There are many things I wish I did differently in my twenties. If I could go back, I would change my first degree, marry in a different year, travel more, learn about investments earlier, buy a house in my earlier years, study counselling, and take more risks.

Hello Wellness Buddies,

I want to draw your attention to something that can make—or break—your wellness journey.

There are many things I wish I did differently in my twenties. If I could go back, I would change my first degree, marry in a different year, travel more, learn about investments earlier, buy a house in my earlier years, study counselling, and take more risks. At least, I can say I tried, some things failed, and I moved on peacefully.

However, there are things on that list I can never redo—like the year I got married. It may sound ridiculous to wish differently, but in hindsight, that single change might have helped me avoid years of challenges in marriage. Perhaps one day, I’ll share those stories openly.

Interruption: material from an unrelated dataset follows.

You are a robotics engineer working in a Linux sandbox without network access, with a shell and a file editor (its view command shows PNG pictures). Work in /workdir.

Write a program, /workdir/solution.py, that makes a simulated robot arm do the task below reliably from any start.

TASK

I don’t know the weight you carry. Maybe you married someone you’re now convinced you shouldn’t have. Maybe you’re in the wrong job, serving as a leader in the wrong church unit, or even struggling with the reality of parenthood.

These experiences often come with shame, regret, and a feeling of being stuck—especially when it seems there are no second chances. You can’t change the year you married. You can’t stop being a parent. You can’t divorce your children. So you carry on, quietly struggling to accept a life you didn’t envisage.

Your regrets may not be as complex as some of these examples, depending on your age and life’s experiences. Still, I don’t need research to know that most humans carry regrets from the past. You likely have something you wish you had done differently—even if you don’t call it a regret. Thankfully, wishing we had done things differently is one of the signs of growth and self-awareness.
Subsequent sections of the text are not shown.